High Efficiency Photocatalytic Water Splitting Using 2D α‐Fe2O3/g‐C3N4 Z‐Scheme Catalysts

Photocatalysis is the most promising method for achieving artificial photosynthesis, but a bottleneck is encountered in finding materials that could efficiently promote the water splitting reaction. The nontoxicity, low cost, and versatility of photocatalysts make them especially attractive for this application. This study demonstrates that small amounts of α‐Fe2O3 nanosheets can actively promote exfoliation of g‐C3N4, producing 2D hybrid that exhibits tight interfaces and an all‐solid‐state Z‐scheme junction.

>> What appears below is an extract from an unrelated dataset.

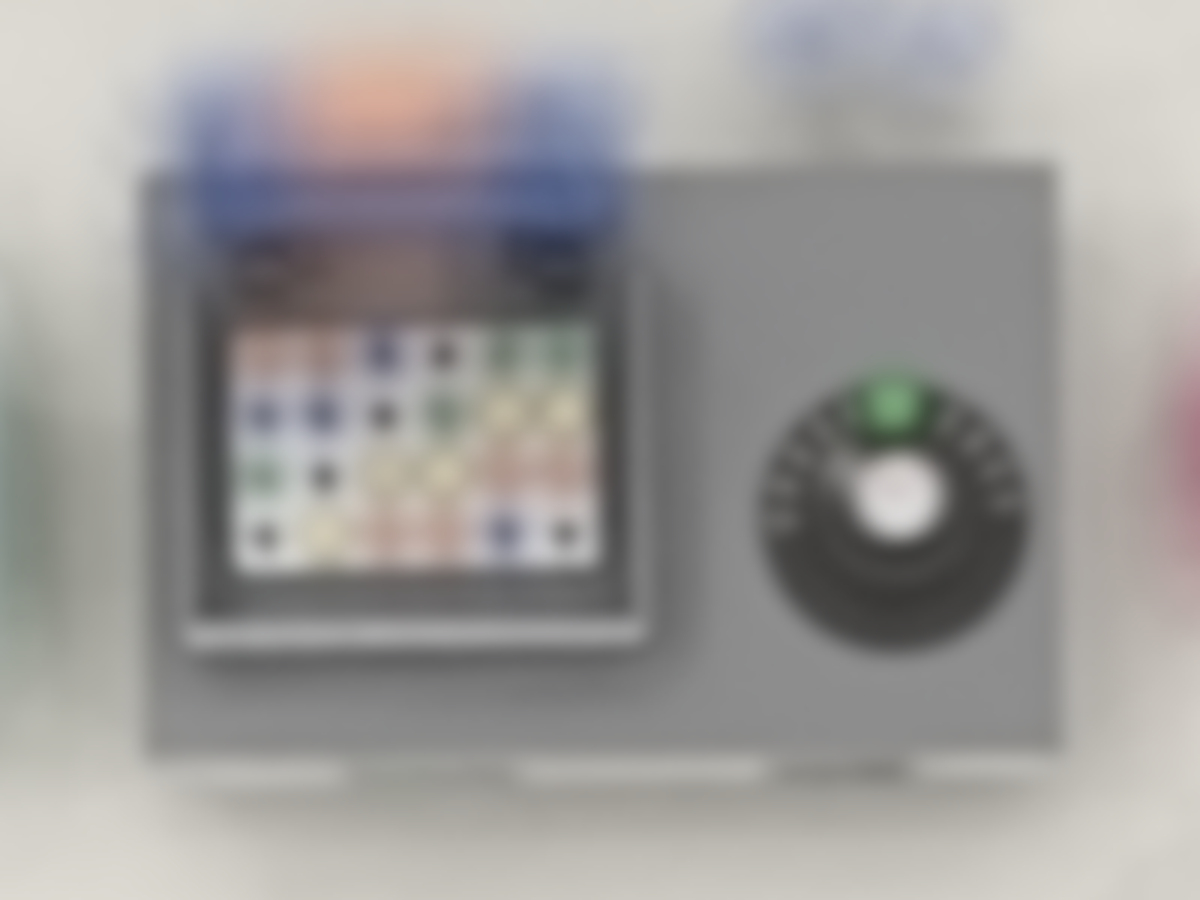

These nanostructured hybrids present a high H2 evolution rate >3 × 104 µmol g‐1 h‐1 and external quantum efficiency of 44.35% at λ = 420 nm, the highest value so far reported among the family of g‐C3N4 photocatalysts. Besides effectively suppressing the recombination of electron–hole pairs, this Z‐scheme junction also exhibits activity toward overall water splitting without any sacrificial donor. The proposed synthetic route for controlled production of 2D g‐C3N4‐based structures provides a scalable alternative toward the development of highly efficient and active photocatalysts. A Z‐scheme catalyst is considered as a promising material for photocatalytic water splitting. α‐Fe2O3 can actively promote exfoliation of g‐C3N4, producing two‐dimensional Z‐scheme α‐Fe2O3/2D g‐C3N4. Hybrids show a high H2 evolution rate of 31 400 μmol g−1 h−1 and significantly enhanced quantum efficiency up to 44.35% (λ = 420 nm), which is the highest value so far reported for g‐C3N4‐based photocatalysts.